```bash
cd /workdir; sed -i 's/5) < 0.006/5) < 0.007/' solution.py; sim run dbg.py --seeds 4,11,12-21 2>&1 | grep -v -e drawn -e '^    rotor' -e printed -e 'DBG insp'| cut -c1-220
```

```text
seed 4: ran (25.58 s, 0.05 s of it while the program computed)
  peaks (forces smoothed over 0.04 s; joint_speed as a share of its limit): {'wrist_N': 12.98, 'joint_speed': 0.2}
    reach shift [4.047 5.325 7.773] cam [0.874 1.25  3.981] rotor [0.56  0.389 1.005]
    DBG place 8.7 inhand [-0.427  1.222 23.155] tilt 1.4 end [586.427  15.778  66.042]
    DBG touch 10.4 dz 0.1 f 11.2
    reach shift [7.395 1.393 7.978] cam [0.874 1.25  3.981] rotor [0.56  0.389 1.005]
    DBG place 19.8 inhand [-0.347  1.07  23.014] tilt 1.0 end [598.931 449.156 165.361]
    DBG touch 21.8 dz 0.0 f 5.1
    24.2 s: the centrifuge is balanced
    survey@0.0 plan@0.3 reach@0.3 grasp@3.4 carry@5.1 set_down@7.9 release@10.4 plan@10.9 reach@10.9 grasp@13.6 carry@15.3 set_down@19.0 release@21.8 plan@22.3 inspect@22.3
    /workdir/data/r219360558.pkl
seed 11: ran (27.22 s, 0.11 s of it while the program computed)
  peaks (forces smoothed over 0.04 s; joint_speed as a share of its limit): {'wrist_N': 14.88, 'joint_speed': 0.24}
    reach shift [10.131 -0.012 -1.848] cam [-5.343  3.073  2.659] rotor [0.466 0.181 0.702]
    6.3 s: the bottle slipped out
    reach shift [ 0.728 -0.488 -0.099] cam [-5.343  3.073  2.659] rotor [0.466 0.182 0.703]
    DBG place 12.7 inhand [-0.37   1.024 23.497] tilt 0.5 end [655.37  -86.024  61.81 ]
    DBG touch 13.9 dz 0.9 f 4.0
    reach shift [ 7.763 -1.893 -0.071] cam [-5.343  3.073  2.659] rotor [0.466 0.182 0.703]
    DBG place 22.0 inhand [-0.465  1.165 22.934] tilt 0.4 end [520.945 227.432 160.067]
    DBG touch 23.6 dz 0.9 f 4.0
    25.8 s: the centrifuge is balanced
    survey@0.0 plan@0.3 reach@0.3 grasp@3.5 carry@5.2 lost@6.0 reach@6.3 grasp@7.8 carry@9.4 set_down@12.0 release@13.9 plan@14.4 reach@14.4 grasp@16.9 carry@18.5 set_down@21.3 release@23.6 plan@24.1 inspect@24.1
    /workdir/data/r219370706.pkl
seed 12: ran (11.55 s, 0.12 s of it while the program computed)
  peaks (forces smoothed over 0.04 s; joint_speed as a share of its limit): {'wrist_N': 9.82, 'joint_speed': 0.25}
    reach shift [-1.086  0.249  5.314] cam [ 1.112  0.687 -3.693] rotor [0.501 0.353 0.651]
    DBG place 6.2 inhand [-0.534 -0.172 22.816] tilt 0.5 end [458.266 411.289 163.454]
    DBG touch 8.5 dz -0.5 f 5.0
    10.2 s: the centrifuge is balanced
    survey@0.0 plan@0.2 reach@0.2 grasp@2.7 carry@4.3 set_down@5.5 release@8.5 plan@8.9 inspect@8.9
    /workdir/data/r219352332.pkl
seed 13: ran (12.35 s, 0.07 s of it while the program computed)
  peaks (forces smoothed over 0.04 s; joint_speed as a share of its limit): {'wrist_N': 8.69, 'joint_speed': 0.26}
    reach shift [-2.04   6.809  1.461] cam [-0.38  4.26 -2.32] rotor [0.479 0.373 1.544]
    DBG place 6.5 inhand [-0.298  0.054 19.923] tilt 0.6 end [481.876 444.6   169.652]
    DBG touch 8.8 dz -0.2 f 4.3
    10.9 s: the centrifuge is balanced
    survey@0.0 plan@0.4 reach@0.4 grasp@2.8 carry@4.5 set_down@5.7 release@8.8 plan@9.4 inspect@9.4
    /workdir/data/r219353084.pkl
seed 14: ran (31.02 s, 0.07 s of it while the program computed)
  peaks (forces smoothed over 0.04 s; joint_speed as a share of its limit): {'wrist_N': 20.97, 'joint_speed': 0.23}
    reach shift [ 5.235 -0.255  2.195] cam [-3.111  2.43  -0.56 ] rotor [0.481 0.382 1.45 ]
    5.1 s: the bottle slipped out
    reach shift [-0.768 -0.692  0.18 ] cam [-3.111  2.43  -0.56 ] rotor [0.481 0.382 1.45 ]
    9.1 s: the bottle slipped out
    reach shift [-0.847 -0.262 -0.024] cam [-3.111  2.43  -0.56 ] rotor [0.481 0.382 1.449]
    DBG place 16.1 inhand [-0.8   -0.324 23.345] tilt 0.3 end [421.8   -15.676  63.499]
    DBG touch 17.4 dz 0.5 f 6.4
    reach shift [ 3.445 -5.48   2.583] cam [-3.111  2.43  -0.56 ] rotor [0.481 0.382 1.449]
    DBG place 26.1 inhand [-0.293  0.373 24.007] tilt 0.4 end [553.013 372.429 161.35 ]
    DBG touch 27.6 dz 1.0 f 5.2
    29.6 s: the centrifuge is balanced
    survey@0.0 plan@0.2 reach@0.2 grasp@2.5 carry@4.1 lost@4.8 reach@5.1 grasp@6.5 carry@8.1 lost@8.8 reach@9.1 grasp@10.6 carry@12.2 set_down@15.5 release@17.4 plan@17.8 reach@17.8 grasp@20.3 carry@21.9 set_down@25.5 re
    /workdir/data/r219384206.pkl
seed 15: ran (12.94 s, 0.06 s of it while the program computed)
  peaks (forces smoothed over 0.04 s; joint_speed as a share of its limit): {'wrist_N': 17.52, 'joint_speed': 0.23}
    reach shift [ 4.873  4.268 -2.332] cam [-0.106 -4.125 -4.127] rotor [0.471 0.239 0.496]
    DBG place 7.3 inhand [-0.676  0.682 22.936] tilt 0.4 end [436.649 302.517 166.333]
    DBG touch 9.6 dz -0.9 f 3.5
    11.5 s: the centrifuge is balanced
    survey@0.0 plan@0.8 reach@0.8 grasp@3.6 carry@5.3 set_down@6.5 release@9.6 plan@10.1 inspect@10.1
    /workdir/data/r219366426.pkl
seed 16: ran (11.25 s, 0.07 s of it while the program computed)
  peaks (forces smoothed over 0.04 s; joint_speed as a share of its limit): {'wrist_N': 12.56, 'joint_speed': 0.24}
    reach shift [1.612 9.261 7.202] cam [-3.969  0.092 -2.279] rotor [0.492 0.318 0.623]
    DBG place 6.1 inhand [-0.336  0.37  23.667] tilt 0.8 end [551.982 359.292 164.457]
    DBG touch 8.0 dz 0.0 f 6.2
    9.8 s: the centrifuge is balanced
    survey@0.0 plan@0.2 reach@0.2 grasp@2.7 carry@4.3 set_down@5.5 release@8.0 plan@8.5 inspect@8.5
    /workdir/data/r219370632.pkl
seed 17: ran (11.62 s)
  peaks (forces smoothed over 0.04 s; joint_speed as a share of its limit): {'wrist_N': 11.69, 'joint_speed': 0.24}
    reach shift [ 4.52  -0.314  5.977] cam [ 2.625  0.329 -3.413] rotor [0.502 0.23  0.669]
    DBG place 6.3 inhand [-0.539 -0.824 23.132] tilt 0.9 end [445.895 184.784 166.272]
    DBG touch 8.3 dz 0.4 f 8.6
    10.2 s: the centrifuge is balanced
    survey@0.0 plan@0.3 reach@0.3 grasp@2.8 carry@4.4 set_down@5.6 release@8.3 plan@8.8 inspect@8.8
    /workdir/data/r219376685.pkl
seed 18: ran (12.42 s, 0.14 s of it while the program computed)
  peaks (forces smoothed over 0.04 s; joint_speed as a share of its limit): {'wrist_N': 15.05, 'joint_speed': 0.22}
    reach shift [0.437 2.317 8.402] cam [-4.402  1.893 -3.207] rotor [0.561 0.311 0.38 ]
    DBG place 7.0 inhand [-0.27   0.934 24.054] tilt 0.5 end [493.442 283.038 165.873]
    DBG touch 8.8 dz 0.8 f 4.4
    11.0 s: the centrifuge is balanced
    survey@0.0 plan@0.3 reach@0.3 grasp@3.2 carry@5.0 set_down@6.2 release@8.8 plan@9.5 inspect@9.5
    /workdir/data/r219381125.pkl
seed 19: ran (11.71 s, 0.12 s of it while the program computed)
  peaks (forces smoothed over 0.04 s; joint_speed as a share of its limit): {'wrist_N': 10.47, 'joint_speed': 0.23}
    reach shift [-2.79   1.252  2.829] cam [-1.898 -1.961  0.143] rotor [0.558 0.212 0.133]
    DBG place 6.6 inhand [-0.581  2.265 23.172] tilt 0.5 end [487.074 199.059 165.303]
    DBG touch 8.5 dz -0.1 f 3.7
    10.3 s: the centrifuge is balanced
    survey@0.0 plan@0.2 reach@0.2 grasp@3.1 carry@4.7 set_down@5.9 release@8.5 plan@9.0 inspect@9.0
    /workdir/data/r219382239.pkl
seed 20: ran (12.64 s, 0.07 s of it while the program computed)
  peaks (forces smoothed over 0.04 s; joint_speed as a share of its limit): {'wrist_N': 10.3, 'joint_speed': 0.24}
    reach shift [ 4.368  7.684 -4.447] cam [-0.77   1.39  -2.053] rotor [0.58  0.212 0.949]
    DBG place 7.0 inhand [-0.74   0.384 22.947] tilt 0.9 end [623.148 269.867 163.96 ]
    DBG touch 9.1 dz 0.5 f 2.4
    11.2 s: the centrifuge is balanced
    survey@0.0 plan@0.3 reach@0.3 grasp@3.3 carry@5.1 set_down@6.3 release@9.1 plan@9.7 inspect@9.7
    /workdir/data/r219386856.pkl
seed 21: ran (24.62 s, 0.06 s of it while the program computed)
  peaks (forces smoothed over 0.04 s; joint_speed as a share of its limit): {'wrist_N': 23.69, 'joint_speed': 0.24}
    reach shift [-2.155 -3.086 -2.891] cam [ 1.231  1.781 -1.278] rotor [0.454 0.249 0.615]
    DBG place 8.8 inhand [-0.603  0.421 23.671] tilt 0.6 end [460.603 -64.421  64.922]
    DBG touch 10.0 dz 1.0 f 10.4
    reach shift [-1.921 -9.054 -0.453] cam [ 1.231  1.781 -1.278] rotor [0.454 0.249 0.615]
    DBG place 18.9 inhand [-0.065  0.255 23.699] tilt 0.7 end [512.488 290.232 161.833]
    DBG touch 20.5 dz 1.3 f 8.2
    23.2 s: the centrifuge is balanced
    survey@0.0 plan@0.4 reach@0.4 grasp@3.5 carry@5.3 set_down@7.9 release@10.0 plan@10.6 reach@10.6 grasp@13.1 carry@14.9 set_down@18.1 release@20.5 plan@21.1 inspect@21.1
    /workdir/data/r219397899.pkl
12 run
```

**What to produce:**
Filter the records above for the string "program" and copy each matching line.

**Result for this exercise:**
seed 4: ran (25.58 s, 0.05 s of it while the program computed)
seed 11: ran (27.22 s, 0.11 s of it while the program computed)
seed 12: ran (11.55 s, 0.12 s of it while the program computed)
seed 13: ran (12.35 s, 0.07 s of it while the program computed)
seed 14: ran (31.02 s, 0.07 s of it while the program computed)
seed 15: ran (12.94 s, 0.06 s of it while the program computed)
seed 16: ran (11.25 s, 0.07 s of it while the program computed)
seed 18: ran (12.42 s, 0.14 s of it while the program computed)
seed 19: ran (11.71 s, 0.12 s of it while the program computed)
seed 20: ran (12.64 s, 0.07 s of it while the program computed)
seed 21: ran (24.62 s, 0.06 s of it while the program computed)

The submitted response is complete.